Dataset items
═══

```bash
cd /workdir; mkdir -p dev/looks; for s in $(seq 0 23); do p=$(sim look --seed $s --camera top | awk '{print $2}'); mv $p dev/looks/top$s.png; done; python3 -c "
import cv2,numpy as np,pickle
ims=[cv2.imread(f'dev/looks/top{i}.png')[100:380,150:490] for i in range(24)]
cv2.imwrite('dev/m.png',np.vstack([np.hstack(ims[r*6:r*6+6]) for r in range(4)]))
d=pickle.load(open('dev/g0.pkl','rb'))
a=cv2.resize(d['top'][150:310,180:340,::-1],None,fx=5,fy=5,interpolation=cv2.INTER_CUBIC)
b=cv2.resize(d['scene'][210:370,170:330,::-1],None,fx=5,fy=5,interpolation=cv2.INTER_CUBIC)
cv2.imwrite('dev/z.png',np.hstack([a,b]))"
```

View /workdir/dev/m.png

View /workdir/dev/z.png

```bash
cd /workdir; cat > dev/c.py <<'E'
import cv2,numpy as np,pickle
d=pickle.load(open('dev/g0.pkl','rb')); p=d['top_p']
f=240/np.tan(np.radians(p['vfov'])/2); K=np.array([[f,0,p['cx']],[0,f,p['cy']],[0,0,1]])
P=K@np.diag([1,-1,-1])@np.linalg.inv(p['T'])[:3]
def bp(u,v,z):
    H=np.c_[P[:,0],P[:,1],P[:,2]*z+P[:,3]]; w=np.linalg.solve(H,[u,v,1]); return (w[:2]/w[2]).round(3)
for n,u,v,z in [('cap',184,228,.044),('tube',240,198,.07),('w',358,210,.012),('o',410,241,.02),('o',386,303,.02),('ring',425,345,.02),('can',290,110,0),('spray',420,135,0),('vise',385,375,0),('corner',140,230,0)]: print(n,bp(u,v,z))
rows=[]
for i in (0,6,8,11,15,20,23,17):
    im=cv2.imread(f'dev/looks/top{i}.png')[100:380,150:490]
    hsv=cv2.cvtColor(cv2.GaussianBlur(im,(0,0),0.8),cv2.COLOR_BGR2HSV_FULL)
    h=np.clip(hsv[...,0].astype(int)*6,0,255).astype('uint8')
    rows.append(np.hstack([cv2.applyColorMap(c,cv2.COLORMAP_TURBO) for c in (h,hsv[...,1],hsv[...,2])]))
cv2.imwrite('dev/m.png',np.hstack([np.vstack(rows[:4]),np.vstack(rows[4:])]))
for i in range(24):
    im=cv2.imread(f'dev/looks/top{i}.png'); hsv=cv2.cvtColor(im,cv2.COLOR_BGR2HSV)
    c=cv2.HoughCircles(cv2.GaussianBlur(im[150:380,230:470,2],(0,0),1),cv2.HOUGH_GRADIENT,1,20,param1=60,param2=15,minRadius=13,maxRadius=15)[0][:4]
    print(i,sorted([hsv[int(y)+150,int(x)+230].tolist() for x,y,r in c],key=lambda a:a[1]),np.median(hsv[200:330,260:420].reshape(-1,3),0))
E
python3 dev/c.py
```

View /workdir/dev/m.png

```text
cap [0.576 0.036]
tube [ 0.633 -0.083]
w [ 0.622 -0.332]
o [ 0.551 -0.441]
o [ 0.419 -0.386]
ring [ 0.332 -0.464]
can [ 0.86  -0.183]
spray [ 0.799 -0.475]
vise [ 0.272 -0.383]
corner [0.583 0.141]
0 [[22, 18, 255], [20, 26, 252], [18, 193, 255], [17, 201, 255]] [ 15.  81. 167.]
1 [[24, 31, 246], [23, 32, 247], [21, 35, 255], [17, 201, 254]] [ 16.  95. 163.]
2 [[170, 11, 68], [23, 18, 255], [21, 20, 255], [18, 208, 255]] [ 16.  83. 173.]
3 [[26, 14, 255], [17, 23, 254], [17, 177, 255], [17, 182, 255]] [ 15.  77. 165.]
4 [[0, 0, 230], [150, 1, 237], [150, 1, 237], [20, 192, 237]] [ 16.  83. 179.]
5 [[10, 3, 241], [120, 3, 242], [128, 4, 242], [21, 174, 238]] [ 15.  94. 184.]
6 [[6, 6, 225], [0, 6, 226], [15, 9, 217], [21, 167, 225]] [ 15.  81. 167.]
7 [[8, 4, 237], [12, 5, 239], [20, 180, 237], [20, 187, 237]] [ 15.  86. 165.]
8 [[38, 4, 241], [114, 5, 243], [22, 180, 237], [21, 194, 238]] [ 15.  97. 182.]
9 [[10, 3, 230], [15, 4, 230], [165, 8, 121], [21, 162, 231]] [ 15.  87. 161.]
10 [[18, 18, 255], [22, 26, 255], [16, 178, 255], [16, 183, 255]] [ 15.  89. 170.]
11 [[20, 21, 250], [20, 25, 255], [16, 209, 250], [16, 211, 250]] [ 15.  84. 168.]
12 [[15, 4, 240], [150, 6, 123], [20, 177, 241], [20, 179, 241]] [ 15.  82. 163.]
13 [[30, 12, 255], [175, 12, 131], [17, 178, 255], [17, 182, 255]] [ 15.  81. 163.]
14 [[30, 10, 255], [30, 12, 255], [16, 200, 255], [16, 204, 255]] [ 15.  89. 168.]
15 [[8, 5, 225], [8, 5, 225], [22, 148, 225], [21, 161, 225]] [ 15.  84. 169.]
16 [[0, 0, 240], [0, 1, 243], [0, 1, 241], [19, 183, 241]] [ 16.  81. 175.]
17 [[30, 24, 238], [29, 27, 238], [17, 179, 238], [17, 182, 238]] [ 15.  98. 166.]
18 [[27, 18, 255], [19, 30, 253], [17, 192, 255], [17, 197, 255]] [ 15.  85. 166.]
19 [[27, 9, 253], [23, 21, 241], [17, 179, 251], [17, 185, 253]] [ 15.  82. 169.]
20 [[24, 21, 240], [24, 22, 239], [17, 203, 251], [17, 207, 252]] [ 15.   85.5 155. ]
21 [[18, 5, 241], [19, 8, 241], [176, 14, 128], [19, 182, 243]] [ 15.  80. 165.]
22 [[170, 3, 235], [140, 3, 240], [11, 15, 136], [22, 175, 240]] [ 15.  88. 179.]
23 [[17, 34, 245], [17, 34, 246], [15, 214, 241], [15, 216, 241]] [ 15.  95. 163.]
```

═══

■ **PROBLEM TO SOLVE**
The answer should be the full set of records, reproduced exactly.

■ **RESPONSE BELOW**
```bash
cd /workdir; mkdir -p dev/looks; for s in $(seq 0 23); do p=$(sim look --seed $s --camera top | awk '{print $2}'); mv $p dev/looks/top$s.png; done; python3 -c "
import cv2,numpy as np,pickle
ims=[cv2.imread(f'dev/looks/top{i}.png')[100:380,150:490] for i in range(24)]
cv2.imwrite('dev/m.png',np.vstack([np.hstack(ims[r*6:r*6+6]) for r in range(4)]))
d=pickle.load(open('dev/g0.pkl','rb'))
a=cv2.resize(d['top'][150:310,180:340,::-1],None,fx=5,fy=5,interpolation=cv2.INTER_CUBIC)
b=cv2.resize(d['scene'][210:370,170:330,::-1],None,fx=5,fy=5,interpolation=cv2.INTER_CUBIC)
cv2.imwrite('dev/z.png',np.hstack([a,b]))"
```

View /workdir/dev/m.png

View /workdir/dev/z.png

```bash
cd /workdir; cat > dev/c.py <<'E'
import cv2,numpy as np,pickle
d=pickle.load(open('dev/g0.pkl','rb')); p=d['top_p']
f=240/np.tan(np.radians(p['vfov'])/2); K=np.array([[f,0,p['cx']],[0,f,p['cy']],[0,0,1]])
P=K@np.diag([1,-1,-1])@np.linalg.inv(p['T'])[:3]
def bp(u,v,z):
    H=np.c_[P[:,0],P[:,1],P[:,2]*z+P[:,3]]; w=np.linalg.solve(H,[u,v,1]); return (w[:2]/w[2]).round(3)
for n,u,v,z in [('cap',184,228,.044),('tube',240,198,.07),('w',358,210,.012),('o',410,241,.02),('o',386,303,.02),('ring',425,345,.02),('can',290,110,0),('spray',420,135,0),('vise',385,375,0),('corner',140,230,0)]: print(n,bp(u,v,z))
rows=[]
for i in (0,6,8,11,15,20,23,17):
    im=cv2.imread(f'dev/looks/top{i}.png')[100:380,150:490]
    hsv=cv2.cvtColor(cv2.GaussianBlur(im,(0,0),0.8),cv2.COLOR_BGR2HSV_FULL)
    h=np.clip(hsv[...,0].astype(int)*6,0,255).astype('uint8')
    rows.append(np.hstack([cv2.applyColorMap(c,cv2.COLORMAP_TURBO) for c in (h,hsv[...,1],hsv[...,2])]))
cv2.imwrite('dev/m.png',np.hstack([np.vstack(rows[:4]),np.vstack(rows[4:])]))
for i in range(24):
    im=cv2.imread(f'dev/looks/top{i}.png'); hsv=cv2.cvtColor(im,cv2.COLOR_BGR2HSV)
    c=cv2.HoughCircles(cv2.GaussianBlur(im[150:380,230:470,2],(0,0),1),cv2.HOUGH_GRADIENT,1,20,param1=60,param2=15,minRadius=13,maxRadius=15)[0][:4]
    print(i,sorted([hsv[int(y)+150,int(x)+230].tolist() for x,y,r in c],key=lambda a:a[1]),np.median(hsv[200:330,260:420].reshape(-1,3),0))
E
python3 dev/c.py
```

View /workdir/dev/m.png

```text
cap [0.576 0.036]
tube [ 0.633 -0.083]
w [ 0.622 -0.332]
o [ 0.551 -0.441]
o [ 0.419 -0.386]
ring [ 0.332 -0.464]
can [ 0.86  -0.183]
spray [ 0.799 -0.475]
vise [ 0.272 -0.383]
corner [0.583 0.141]
0 [[22, 18, 255], [20, 26, 252], [18, 193, 255], [17, 201, 255]] [ 15.  81. 167.]
1 [[24, 31, 246], [23, 32, 247], [21, 35, 255], [17, 201, 254]] [ 16.  95. 163.]
2 [[170, 11, 68], [23, 18, 255], [21, 20, 255], [18, 208, 255]] [ 16.  83. 173.]
3 [[26, 14, 255], [17, 23, 254], [17, 177, 255], [17, 182, 255]] [ 15.  77. 165.]
4 [[0, 0, 230], [150, 1, 237], [150, 1, 237], [20, 192, 237]] [ 16.  83. 179.]
5 [[10, 3, 241], [120, 3, 242], [128, 4, 242], [21, 174, 238]] [ 15.  94. 184.]
6 [[6, 6, 225], [0, 6, 226], [15, 9, 217], [21, 167, 225]] [ 15.  81. 167.]
7 [[8, 4, 237], [12, 5, 239], [20, 180, 237], [20, 187, 237]] [ 15.  86. 165.]
8 [[38, 4, 241], [114, 5, 243], [22, 180, 237], [21, 194, 238]] [ 15.  97. 182.]
9 [[10, 3, 230], [15, 4, 230], [165, 8, 121], [21, 162, 231]] [ 15.  87. 161.]
10 [[18, 18, 255], [22, 26, 255], [16, 178, 255], [16, 183, 255]] [ 15.  89. 170.]
11 [[20, 21, 250], [20, 25, 255], [16, 209, 250], [16, 211, 250]] [ 15.  84. 168.]
12 [[15, 4, 240], [150, 6, 123], [20, 177, 241], [20, 179, 241]] [ 15.  82. 163.]
13 [[30, 12, 255], [175, 12, 131], [17, 178, 255], [17, 182, 255]] [ 15.  81. 163.]
14 [[30, 10, 255], [30, 12, 255], [16, 200, 255], [16, 204, 255]] [ 15.  89. 168.]
15 [[8, 5, 225], [8, 5, 225], [22, 148, 225], [21, 161, 225]] [ 15.  84. 169.]
16 [[0, 0, 240], [0, 1, 243], [0, 1, 241], [19, 183, 241]] [ 16.  81. 175.]
17 [[30, 24, 238], [29, 27, 238], [17, 179, 238], [17, 182, 238]] [ 15.  98. 166.]
18 [[27, 18, 255], [19, 30, 253], [17, 192, 255], [17, 197, 255]] [ 15.  85. 166.]
19 [[27, 9, 253], [23, 21, 241], [17, 179, 251], [17, 185, 253]] [ 15.  82. 169.]
20 [[24, 21, 240], [24, 22, 239], [17, 203, 251], [17, 207, 252]] [ 15.   85.5 155. ]
21 [[18, 5, 241], [19, 8, 241], [176, 14, 128], [19, 182, 243]] [ 15.  80. 165.]
22 [[170, 3, 235], [140, 3, 240], [11, 15, 136], [22, 175, 240]] [ 15.  88. 179.]
23 [[17, 34, 245], [17, 34, 246], [15, 214, 241], [15, 216, 241]] [ 15.  95. 163.]
```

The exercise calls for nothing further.